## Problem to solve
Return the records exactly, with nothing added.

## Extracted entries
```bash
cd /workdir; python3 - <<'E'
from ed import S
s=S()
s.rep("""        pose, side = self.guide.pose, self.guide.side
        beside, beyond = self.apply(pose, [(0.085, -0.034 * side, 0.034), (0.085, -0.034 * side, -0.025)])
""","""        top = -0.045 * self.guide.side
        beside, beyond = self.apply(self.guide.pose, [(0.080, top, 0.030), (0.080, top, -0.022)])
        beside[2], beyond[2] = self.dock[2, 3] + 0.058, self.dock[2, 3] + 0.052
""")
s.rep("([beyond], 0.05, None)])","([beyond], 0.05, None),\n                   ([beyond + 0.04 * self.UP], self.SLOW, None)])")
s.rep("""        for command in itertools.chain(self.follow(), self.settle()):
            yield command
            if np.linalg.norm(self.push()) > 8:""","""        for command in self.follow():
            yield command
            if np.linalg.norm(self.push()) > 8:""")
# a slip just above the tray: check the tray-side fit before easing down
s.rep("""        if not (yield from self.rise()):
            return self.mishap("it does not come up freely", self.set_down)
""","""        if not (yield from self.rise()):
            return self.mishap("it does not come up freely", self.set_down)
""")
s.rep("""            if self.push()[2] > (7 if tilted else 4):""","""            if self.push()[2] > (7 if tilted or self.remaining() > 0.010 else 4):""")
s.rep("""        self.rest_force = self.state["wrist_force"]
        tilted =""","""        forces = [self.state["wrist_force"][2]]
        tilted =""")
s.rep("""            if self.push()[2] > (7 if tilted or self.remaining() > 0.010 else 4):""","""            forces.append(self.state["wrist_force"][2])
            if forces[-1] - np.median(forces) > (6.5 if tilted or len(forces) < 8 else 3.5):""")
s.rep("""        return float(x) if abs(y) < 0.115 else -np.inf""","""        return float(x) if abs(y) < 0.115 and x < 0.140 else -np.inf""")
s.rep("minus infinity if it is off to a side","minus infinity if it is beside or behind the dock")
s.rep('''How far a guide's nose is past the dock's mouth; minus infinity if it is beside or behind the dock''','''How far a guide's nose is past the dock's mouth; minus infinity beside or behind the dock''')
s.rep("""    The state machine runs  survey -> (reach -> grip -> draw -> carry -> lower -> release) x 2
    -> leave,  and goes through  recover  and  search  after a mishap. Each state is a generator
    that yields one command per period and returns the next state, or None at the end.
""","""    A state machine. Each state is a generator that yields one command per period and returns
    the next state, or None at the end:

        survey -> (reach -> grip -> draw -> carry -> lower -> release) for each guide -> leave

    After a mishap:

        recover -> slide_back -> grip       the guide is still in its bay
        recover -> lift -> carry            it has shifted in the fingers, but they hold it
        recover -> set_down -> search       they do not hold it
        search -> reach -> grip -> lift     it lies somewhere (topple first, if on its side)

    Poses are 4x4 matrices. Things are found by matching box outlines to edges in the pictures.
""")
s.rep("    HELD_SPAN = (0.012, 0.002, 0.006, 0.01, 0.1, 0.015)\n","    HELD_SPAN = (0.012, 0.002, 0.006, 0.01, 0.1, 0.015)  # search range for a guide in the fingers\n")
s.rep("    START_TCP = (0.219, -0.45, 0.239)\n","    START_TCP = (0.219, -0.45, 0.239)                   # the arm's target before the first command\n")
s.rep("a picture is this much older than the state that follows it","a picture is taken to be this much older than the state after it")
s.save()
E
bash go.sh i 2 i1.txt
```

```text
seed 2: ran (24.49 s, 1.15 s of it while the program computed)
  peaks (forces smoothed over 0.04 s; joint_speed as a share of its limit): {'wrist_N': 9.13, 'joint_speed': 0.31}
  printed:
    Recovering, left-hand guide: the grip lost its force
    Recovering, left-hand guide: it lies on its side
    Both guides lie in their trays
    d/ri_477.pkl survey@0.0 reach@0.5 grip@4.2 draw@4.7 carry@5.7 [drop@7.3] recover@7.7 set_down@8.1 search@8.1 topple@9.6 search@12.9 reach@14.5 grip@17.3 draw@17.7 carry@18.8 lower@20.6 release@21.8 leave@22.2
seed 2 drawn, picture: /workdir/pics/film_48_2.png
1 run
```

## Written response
```bash
cd /workdir; python3 - <<'E'
from ed import S
s=S()
s.rep("""        pose, side = self.guide.pose, self.guide.side
        beside, beyond = self.apply(pose, [(0.085, -0.034 * side, 0.034), (0.085, -0.034 * side, -0.025)])
""","""        top = -0.045 * self.guide.side
        beside, beyond = self.apply(self.guide.pose, [(0.080, top, 0.030), (0.080, top, -0.022)])
        beside[2], beyond[2] = self.dock[2, 3] + 0.058, self.dock[2, 3] + 0.052
""")
s.rep("([beyond], 0.05, None)])","([beyond], 0.05, None),\n                   ([beyond + 0.04 * self.UP], self.SLOW, None)])")
s.rep("""        for command in itertools.chain(self.follow(), self.settle()):
            yield command
            if np.linalg.norm(self.push()) > 8:""","""        for command in self.follow():
            yield command
            if np.linalg.norm(self.push()) > 8:""")
# a slip just above the tray: check the tray-side fit before easing down
s.rep("""        if not (yield from self.rise()):
            return self.mishap("it does not come up freely", self.set_down)
""","""        if not (yield from self.rise()):
            return self.mishap("it does not come up freely", self.set_down)
""")
s.rep("""            if self.push()[2] > (7 if tilted else 4):""","""            if self.push()[2] > (7 if tilted or self.remaining() > 0.010 else 4):""")
s.rep("""        self.rest_force = self.state["wrist_force"]
        tilted =""","""        forces = [self.state["wrist_force"][2]]
        tilted =""")
s.rep("""            if self.push()[2] > (7 if tilted or self.remaining() > 0.010 else 4):""","""            forces.append(self.state["wrist_force"][2])
            if forces[-1] - np.median(forces) > (6.5 if tilted or len(forces) < 8 else 3.5):""")
s.rep("""        return float(x) if abs(y) < 0.115 else -np.inf""","""        return float(x) if abs(y) < 0.115 and x < 0.140 else -np.inf""")
s.rep("minus infinity if it is off to a side","minus infinity if it is beside or behind the dock")
s.rep('''How far a guide's nose is past the dock's mouth; minus infinity if it is beside or behind the dock''','''How far a guide's nose is past the dock's mouth; minus infinity beside or behind the dock''')
s.rep("""    The state machine runs  survey -> (reach -> grip -> draw -> carry -> lower -> release) x 2
    -> leave,  and goes through  recover  and  search  after a mishap. Each state is a generator
    that yields one command per period and returns the next state, or None at the end.
""","""    A state machine. Each state is a generator that yields one command per period and returns
    the next state, or None at the end:

        survey -> (reach -> grip -> draw -> carry -> lower -> release) for each guide -> leave

    After a mishap:

        recover -> slide_back -> grip       the guide is still in its bay
        recover -> lift -> carry            it has shifted in the fingers, but they hold it
        recover -> set_down -> search       they do not hold it
        search -> reach -> grip -> lift     it lies somewhere (topple first, if on its side)

    Poses are 4x4 matrices. Things are found by matching box outlines to edges in the pictures.
""")
s.rep("    HELD_SPAN = (0.012, 0.002, 0.006, 0.01, 0.1, 0.015)\n","    HELD_SPAN = (0.012, 0.002, 0.006, 0.01, 0.1, 0.015)  # search range for a guide in the fingers\n")
s.rep("    START_TCP = (0.219, -0.45, 0.239)\n","    START_TCP = (0.219, -0.45, 0.239)                   # the arm's target before the first command\n")
s.rep("a picture is this much older than the state that follows it","a picture is taken to be this much older than the state after it")
s.save()
E
bash go.sh i 2 i1.txt
```

```text
seed 2: ran (24.49 s, 1.15 s of it while the program computed)
  peaks (forces smoothed over 0.04 s; joint_speed as a share of its limit): {'wrist_N': 9.13, 'joint_speed': 0.31}
  printed:
    Recovering, left-hand guide: the grip lost its force
    Recovering, left-hand guide: it lies on its side
    Both guides lie in their trays
    d/ri_477.pkl survey@0.0 reach@0.5 grip@4.2 draw@4.7 carry@5.7 [drop@7.3] recover@7.7 set_down@8.1 search@8.1 topple@9.6 search@12.9 reach@14.5 grip@17.3 draw@17.7 carry@18.8 lower@20.6 release@21.8 leave@22.2
seed 2 drawn, picture: /workdir/pics/film_48_2.png
1 run
```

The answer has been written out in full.